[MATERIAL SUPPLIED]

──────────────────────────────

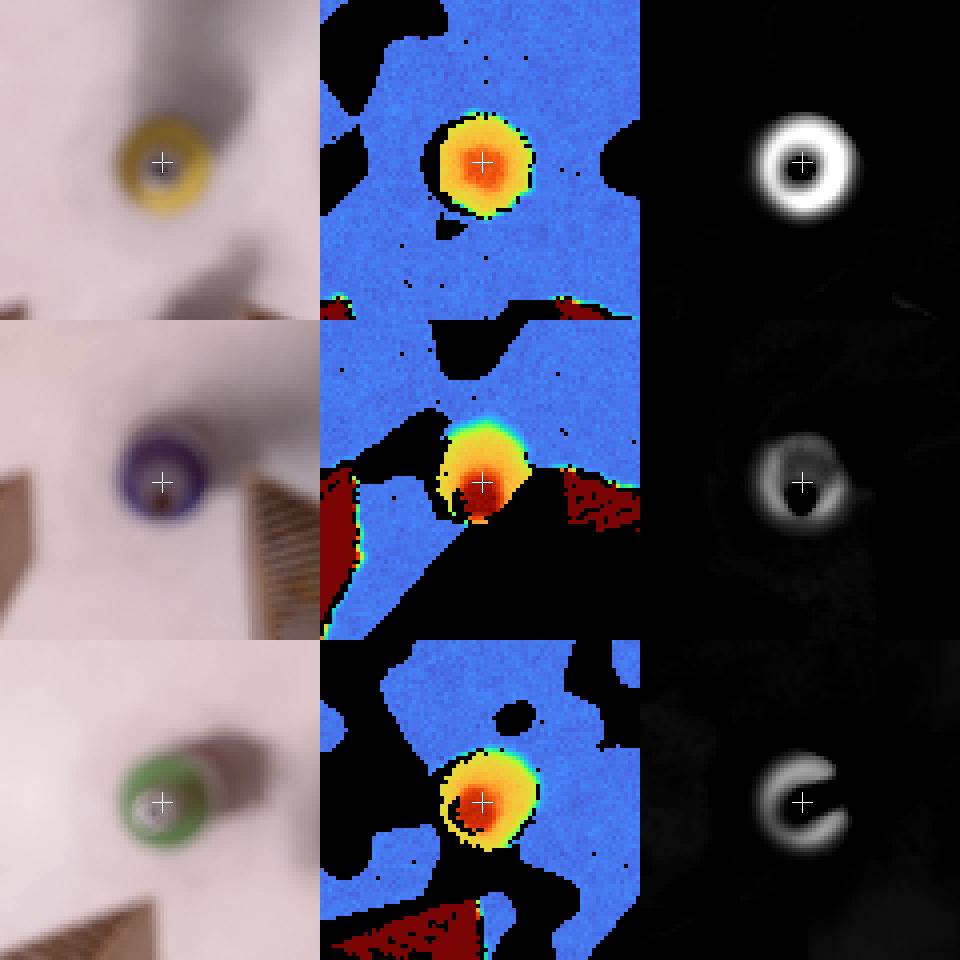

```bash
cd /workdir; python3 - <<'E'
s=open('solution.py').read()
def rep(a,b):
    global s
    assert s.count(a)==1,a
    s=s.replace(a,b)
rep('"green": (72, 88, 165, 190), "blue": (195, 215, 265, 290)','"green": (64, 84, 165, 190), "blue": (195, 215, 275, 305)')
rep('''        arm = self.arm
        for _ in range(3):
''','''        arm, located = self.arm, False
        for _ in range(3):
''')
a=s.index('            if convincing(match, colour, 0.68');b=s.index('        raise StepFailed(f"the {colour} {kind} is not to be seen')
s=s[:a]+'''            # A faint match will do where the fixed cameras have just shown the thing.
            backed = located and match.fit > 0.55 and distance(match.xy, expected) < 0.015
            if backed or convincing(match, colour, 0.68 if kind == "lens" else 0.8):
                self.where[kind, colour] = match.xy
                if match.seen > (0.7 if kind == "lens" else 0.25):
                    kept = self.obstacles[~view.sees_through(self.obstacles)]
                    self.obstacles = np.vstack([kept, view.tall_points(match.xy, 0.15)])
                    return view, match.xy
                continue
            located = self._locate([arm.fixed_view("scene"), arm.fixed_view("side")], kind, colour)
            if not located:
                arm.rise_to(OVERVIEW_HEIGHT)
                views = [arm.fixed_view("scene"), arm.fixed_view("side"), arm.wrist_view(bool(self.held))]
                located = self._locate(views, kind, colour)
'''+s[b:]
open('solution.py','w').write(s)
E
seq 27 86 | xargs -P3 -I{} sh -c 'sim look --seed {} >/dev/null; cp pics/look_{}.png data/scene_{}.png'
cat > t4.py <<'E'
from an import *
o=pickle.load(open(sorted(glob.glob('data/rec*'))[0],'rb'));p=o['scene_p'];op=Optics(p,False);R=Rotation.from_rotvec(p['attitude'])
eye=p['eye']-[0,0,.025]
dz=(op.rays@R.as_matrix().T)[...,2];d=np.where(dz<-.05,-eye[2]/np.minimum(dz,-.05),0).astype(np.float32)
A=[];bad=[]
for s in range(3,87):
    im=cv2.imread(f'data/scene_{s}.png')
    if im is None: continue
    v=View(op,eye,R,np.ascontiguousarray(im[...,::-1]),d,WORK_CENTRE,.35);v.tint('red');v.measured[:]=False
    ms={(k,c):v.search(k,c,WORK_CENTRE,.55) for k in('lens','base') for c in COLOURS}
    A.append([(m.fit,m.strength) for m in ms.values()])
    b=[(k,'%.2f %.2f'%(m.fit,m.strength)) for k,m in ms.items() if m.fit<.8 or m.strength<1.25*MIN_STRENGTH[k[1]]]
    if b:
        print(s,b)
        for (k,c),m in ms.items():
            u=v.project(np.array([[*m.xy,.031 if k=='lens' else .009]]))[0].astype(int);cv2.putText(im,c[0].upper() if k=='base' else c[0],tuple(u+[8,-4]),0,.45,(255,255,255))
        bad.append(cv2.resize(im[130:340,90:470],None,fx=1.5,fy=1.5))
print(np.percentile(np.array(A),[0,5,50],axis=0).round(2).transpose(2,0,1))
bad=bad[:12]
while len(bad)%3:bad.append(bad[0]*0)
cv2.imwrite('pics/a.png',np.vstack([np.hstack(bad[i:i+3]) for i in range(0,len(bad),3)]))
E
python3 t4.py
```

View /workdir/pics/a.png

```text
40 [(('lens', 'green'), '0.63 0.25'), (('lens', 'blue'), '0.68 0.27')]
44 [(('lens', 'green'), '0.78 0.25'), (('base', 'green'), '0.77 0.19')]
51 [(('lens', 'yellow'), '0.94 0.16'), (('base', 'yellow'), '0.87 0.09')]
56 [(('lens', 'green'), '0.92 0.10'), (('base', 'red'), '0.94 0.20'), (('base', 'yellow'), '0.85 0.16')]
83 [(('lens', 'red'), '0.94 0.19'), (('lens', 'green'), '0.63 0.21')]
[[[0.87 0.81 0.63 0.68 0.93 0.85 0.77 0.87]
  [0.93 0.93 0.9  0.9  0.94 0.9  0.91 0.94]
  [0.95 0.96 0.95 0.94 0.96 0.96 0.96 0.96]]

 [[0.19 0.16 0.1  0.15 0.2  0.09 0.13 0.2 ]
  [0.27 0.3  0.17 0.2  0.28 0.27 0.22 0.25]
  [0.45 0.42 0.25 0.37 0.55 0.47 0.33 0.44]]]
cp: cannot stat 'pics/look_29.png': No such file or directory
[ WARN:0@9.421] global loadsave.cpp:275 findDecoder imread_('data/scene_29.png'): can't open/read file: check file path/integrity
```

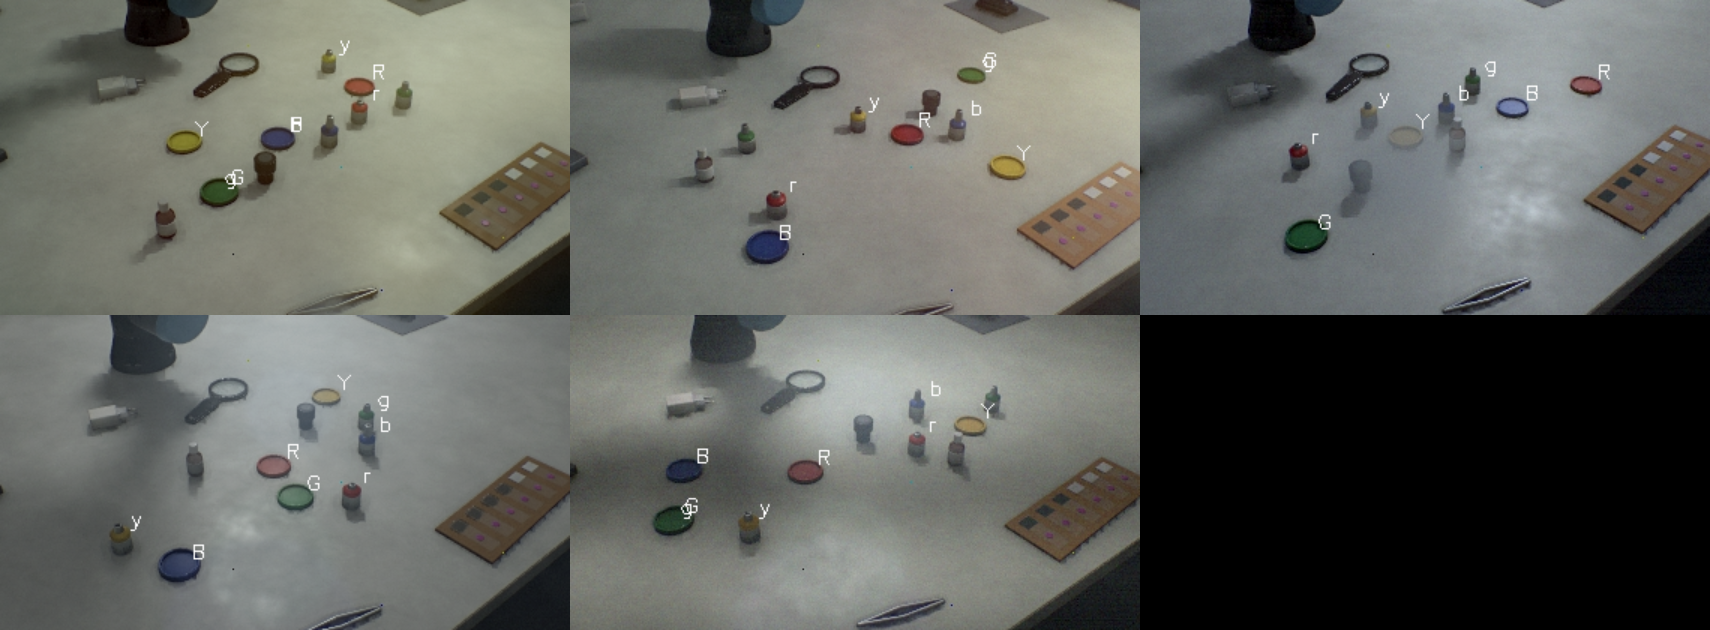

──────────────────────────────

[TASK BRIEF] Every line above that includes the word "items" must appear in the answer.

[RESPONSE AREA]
    b=[(k,'%.2f %.2f'%(m.fit,m.strength)) for k,m in ms.items() if m.fit<.8 or m.strength<1.25*MIN_STRENGTH[k[1]]]
        for (k,c),m in ms.items():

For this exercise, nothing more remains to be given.